新聞統制
新聞統制(しんぶんとうせい)は、新聞資本の統合(新聞統合)及び新聞の統制団体設置を目的として策定されたオペレーションを指す。内務省と情報局を中心として運用され、1938年より始まり1942年末に完成した。統合の結果、一つの県に一つの県紙が置かれた「一県一紙」は現在までほぼそのままで維持されている。
概要
編集言論統制は国による言論の自由抑制を指すが、そこには消極的統制と積極的統制が存在する。検閲は前者であり、新聞統合及び統制団体設置は後者に属する[1]。
戦争報道による影響
編集1930年、ロンドン軍縮条約締結。軍部を中心に反対の声が挙がるが、各紙は条約を支持。軍部批判もまだ活発に行われていた[2]。

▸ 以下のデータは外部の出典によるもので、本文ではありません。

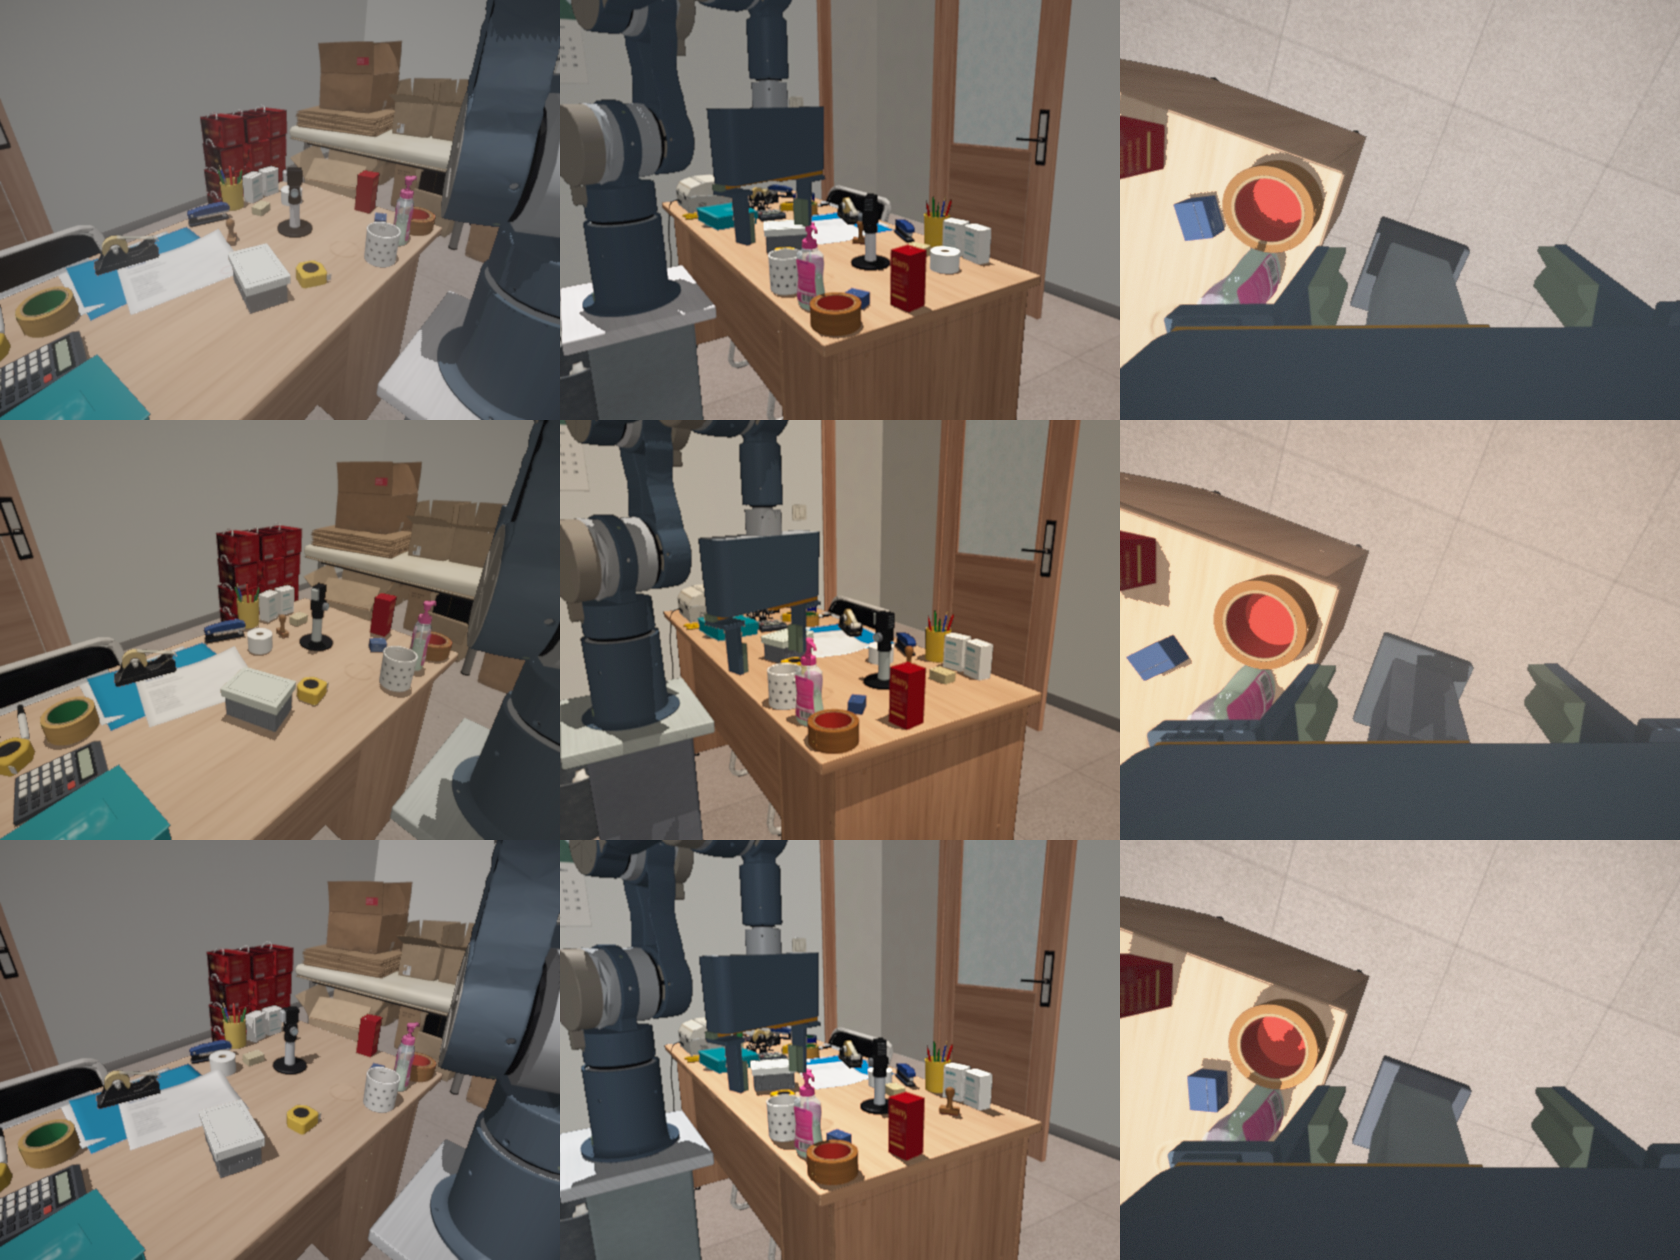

しかし1931年、蒋介石の勢力拡大などにより、ナショナリズム世論が激化したことで、各紙は軍縮から軍拡へ路線を変更[注 1]。日清日露で得た満蒙権益の死守を訴えた[2]。9月18日、満州事変。12月19日、新聞各紙が連名で満州事変支持の共同宣言発表[2]。満州事変でスクープ合戦やナショナリズム世論が形成され新聞各社の売上が増加、各社は自発的に軍部を支持することにつながった[3]。
これらの経緯を経て、新聞社や日本放送協会の報道は制約されはじめる。従軍報道においても取材写真は幾つもの検閲を経て、何度もふるいにかけられてようやく紙面に掲載されることになった[要出典]。また、言論統制もあって、記事にも日本に有利な情報しか掲載されなくなり、事実に反する内容も少なくなかった[要出典]。そのため、複数の「真実」が存在する、曖昧な事件が幾つかあり、現在に至るまで議論がなされている[要出典]。
新聞統合の進捗
編集新聞統合における一県一紙は、正確には1つの県に新聞が1つあるという意味ではない。全国紙(中央紙)と地方紙は併存していたし、全国紙、地方紙以外の新聞も存在した。つまり日本新聞博物館(横浜市)の歴史コーナーが説明しているように「日刊新聞社」が昭和12年(1937年)に1208社あったものが、昭和17年(1942年)には55社に統合されたという実相が新聞統合である。毎日刊行される日刊紙以外にも週刊紙、旬刊紙、不定期紙などの新聞は存在する。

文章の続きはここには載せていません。